Leistner, who implemented an enterprise social network (ESN) at SAS and wrote a book on the experience titled Connecting Organizational Silos, said ESNs are an effective way of “loosening control” on data. A well-run and widely used ESN, Leistner said, can drive an improved sense of global connectivity and teamwork; deliver better answers fueled by the full diversity of an organization; enable improved agility in business processes; and stimulate increased collaboration, which in turn spurs innovation.

“You could call the water cooler or the coffee machine one of the great social media tools of the last century,” Leistner said in his book. “The issue with the water cooler and coffee machine is that they do not scale.
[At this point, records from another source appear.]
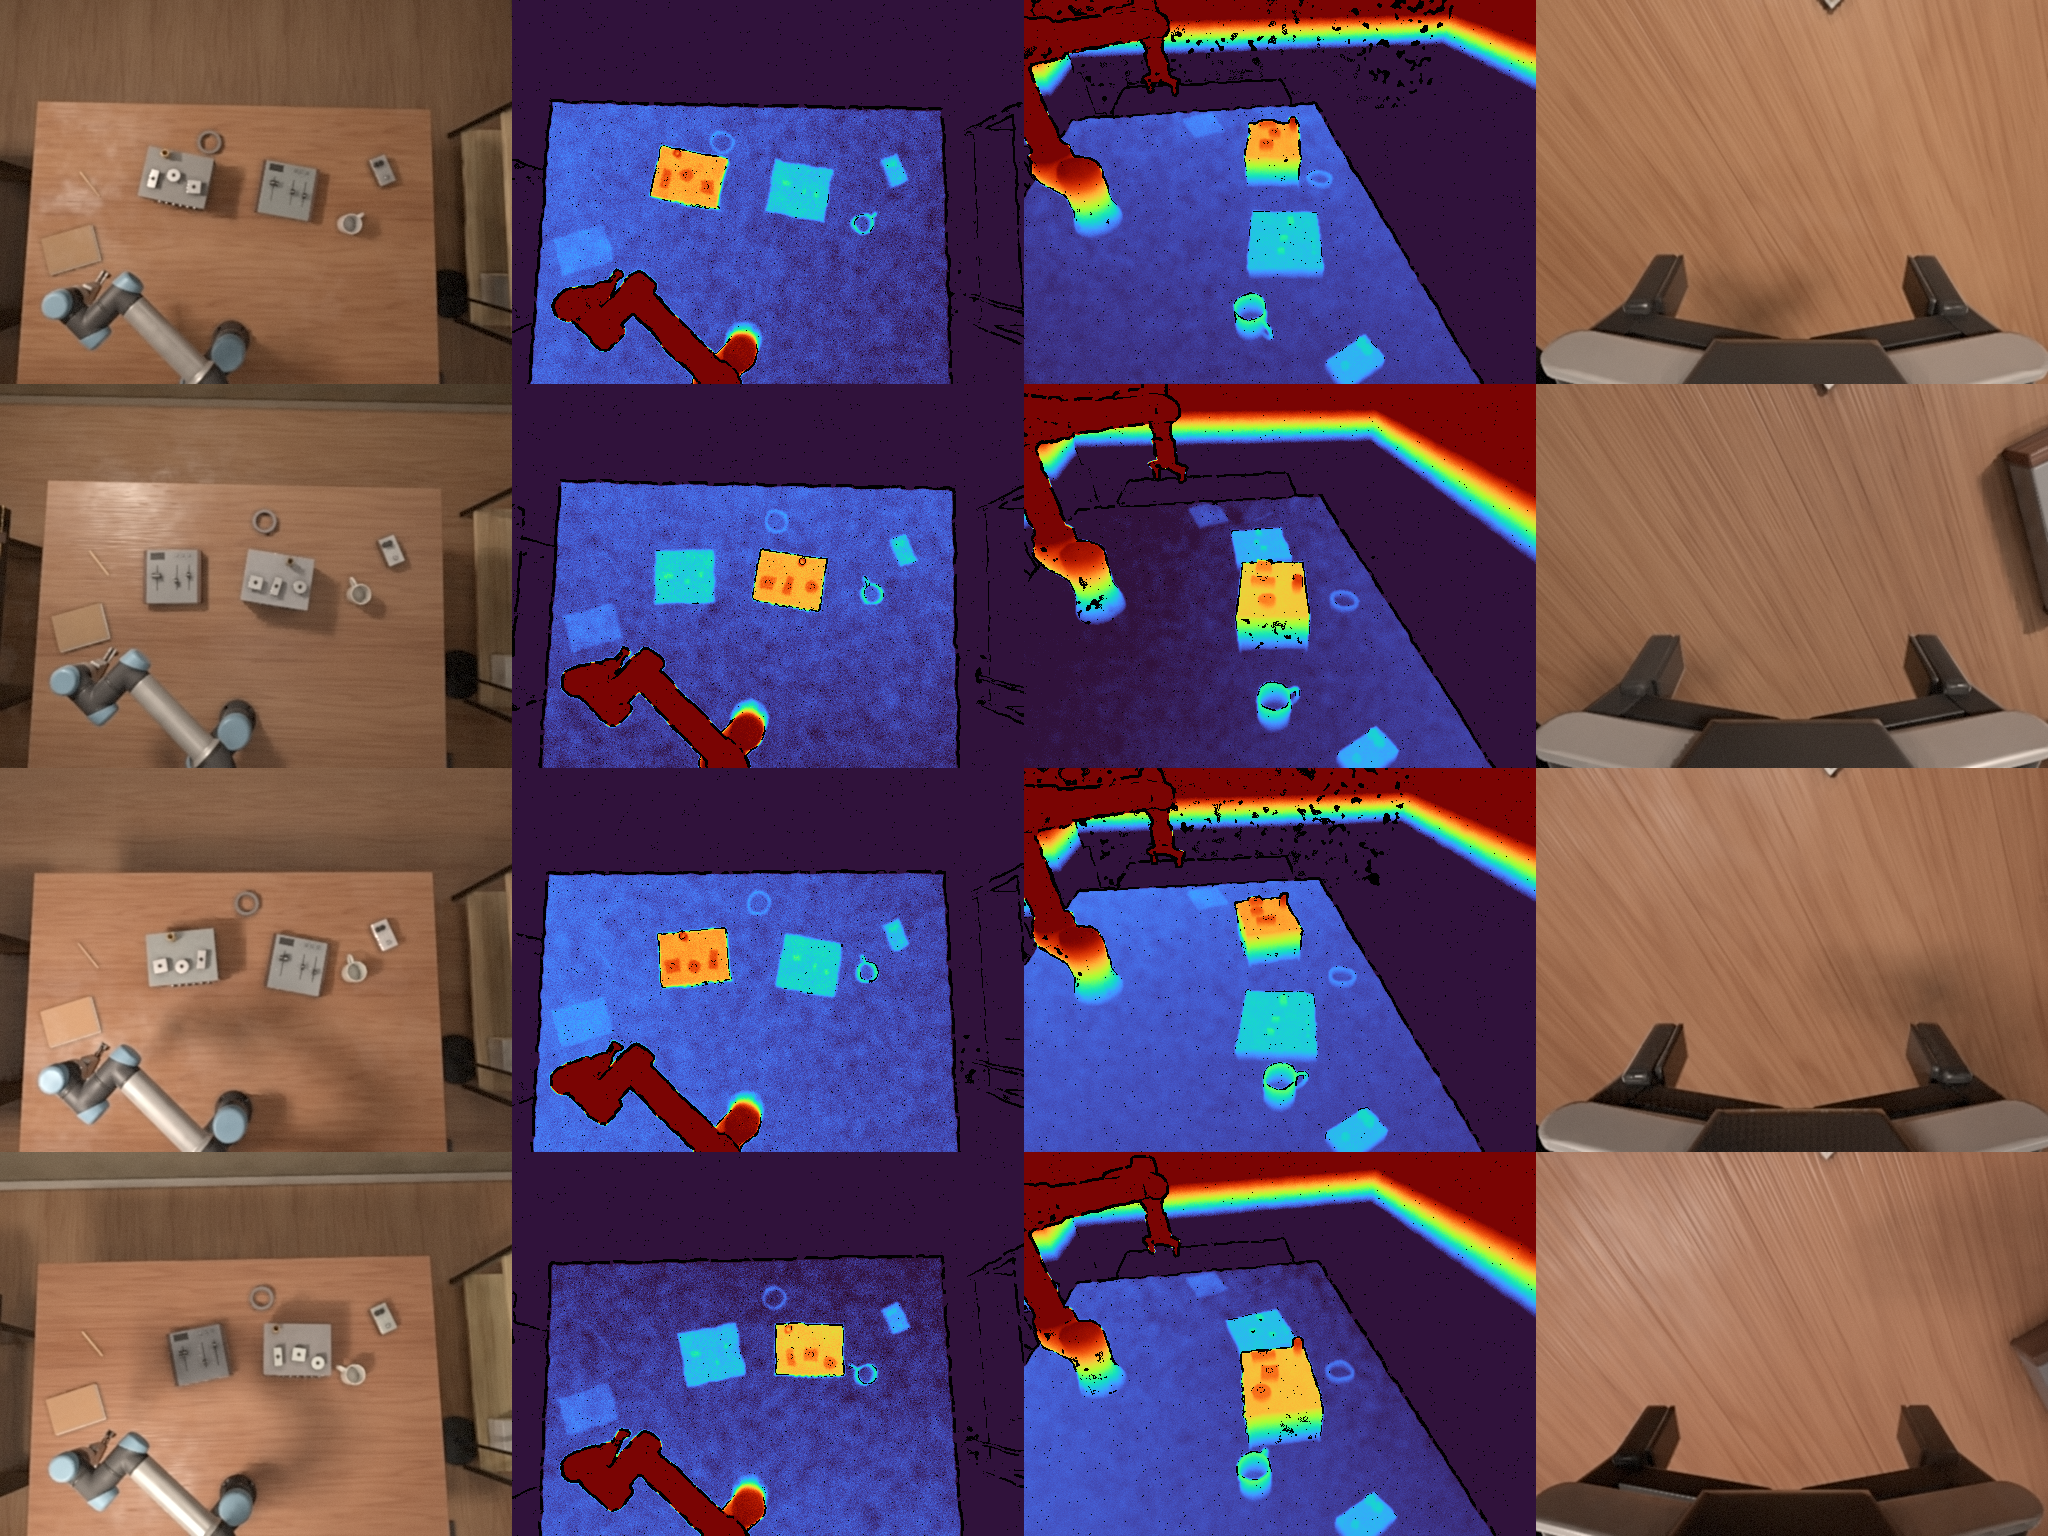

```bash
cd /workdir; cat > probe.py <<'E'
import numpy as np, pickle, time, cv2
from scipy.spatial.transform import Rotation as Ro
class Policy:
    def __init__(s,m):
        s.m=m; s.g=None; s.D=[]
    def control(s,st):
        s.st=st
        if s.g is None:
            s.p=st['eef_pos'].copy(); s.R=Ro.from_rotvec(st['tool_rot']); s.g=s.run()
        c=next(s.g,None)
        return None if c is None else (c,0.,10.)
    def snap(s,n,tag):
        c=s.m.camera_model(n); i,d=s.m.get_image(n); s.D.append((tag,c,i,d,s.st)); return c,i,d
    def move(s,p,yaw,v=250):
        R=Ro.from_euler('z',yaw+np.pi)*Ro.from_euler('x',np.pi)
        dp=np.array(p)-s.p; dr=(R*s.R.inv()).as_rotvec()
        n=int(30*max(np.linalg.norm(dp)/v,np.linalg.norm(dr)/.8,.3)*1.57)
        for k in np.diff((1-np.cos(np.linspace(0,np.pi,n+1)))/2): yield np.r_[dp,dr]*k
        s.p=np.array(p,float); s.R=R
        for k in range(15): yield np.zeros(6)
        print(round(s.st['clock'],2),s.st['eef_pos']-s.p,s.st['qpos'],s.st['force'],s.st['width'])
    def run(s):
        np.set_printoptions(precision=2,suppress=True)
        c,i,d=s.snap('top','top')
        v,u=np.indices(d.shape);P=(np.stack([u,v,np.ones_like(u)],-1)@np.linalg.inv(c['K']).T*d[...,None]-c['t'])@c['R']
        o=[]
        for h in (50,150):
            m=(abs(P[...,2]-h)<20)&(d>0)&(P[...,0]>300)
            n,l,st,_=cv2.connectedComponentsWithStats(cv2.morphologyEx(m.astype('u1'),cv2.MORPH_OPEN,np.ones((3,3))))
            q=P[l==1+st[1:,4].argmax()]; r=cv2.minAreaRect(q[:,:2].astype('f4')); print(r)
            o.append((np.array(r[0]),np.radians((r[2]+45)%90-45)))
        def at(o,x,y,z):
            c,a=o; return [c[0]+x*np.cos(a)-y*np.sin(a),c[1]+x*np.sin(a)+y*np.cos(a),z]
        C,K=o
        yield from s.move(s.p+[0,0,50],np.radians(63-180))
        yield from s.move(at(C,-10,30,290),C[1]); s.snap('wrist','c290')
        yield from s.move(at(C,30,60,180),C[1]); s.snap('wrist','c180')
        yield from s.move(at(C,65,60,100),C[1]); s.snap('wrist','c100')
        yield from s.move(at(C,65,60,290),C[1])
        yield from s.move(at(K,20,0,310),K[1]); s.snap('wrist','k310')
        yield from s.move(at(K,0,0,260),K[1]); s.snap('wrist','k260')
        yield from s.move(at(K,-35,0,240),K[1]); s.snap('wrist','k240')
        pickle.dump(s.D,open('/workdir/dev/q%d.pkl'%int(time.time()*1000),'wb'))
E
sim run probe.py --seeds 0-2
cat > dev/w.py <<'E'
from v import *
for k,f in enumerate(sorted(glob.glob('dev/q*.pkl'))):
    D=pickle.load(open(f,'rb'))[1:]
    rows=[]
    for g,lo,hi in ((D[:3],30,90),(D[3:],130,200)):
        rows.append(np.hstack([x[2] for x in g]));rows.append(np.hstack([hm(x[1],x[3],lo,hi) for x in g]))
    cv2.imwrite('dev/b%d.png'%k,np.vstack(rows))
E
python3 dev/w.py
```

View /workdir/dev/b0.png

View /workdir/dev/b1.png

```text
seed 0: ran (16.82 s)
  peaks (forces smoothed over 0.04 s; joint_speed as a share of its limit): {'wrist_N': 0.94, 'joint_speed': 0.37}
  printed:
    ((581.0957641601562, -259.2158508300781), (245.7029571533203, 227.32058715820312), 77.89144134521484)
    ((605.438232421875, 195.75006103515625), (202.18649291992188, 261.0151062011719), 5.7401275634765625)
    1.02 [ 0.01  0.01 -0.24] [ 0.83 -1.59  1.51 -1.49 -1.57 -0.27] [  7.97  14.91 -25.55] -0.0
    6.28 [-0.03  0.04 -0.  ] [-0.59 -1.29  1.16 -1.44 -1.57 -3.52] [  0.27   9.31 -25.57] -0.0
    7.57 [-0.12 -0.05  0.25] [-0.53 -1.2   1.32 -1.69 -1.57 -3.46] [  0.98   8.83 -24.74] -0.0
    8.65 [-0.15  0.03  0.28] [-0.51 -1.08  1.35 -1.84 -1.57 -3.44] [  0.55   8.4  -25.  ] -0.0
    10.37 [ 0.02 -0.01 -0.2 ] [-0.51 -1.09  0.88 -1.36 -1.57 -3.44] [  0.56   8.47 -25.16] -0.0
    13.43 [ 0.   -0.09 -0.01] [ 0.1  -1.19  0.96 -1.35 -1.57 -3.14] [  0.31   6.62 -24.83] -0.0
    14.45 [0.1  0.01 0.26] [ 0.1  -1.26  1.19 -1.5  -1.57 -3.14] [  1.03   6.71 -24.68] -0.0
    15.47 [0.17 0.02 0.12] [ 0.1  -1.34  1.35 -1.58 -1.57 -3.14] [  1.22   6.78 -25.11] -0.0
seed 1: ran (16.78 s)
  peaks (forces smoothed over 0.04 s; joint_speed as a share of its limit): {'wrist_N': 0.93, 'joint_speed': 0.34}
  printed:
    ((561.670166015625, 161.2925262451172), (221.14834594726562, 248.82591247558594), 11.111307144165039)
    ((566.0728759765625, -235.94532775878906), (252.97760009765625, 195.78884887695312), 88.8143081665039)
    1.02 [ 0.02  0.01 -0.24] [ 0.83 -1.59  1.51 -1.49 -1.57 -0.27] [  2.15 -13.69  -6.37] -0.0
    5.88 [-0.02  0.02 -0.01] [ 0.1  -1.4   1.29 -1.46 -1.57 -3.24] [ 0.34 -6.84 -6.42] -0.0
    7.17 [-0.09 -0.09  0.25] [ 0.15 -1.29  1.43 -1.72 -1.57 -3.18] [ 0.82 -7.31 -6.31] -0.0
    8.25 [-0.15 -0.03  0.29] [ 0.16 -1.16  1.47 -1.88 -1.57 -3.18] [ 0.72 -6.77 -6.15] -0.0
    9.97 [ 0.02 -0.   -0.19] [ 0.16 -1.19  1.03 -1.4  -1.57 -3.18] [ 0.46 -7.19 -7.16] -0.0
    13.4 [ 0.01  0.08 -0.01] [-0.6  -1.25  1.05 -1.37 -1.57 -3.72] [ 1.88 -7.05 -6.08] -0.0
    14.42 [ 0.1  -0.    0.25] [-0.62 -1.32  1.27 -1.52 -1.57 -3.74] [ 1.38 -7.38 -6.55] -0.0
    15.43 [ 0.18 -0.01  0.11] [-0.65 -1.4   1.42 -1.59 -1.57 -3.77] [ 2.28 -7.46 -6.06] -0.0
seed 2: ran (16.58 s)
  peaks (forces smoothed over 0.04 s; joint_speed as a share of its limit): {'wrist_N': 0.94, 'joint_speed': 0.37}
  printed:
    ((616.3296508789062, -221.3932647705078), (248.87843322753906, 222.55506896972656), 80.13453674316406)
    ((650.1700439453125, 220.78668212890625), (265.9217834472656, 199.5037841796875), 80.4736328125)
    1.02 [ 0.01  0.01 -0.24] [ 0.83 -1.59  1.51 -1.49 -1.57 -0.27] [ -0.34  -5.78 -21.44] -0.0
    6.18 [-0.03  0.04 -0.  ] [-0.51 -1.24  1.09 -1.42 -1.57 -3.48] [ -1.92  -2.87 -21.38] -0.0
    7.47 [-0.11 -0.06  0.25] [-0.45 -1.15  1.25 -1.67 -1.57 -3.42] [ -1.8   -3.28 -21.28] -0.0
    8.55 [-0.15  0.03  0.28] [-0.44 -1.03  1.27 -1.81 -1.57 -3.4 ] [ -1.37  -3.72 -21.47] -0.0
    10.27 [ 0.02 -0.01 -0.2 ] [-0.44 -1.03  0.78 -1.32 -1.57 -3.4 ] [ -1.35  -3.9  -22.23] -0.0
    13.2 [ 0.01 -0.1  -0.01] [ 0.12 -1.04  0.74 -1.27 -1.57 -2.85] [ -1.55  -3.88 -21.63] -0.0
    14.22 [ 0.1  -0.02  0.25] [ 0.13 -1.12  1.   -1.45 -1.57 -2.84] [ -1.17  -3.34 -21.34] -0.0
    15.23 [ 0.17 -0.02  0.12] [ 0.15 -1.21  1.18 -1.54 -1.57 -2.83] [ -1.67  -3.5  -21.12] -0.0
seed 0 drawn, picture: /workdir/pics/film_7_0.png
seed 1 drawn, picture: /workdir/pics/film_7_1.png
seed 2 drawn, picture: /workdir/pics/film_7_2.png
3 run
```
Scale and high-cardinality, multi-point connection are what the recent social media tools offer, making them very good enablers to support that need for human interaction across distance and facilitate better chances for discovery, faster connection to experts, and faster and wider idea sharing, which all together can drive innovation.”

OUTRUNNING EXTERNAL CHANGE

The popularity of such tools in everyday life means that employees instinctively understand how to use them at work. “By aligning users’ newfound tendencies for transparency and social interaction with business goals, companies can deploy collaboration in a way that their users will actually adopt,” Accenture’s Carrel-Billiard said.

At Deutsche Bank, John Stepper is global managing director of efficiency technologies, charged with deploying collaborative platforms, communities of practice and social media networks to change how the global bank works. “One of the best and cheapest ways a firm can increase innovation is to connect employees with a corporate social network and encourage them to use it,” Stepper said. “Since creating such an environment, we’ve seen improvements in customer service, elimination of waste, executive communications and other areas. Social isn’t the headline; value is.”

Paul Daugherty, Accenture’s chief technology officer, advises that “organizations and their leaders need to hit the reset button on how they use technology to drive market differentiation, deepen customer relationships and deliver growth and profitability. The power and reach of converging IT trends such as mobility and cloud mean that business leaders need to understand the implications of a software-driven, ‘connected everything’ world.”

From social networks and dashboards to data search and real-time collaboration tools, technologies that bring employees closer to one another and their customers are helping companies solve some of their toughest challenges. “Implementing all of these technologies isn’t just about gaining efficiencies,” Stepper said. “It’s about agility, which will allow us to take advantage of opportunities we’d have otherwise missed.”

Platforms that federate these technologies offer companies a chance to capitalize on their greatest opportunities – and ensure that in today’s increasingly connected world, change on the inside outpaces change on the outside.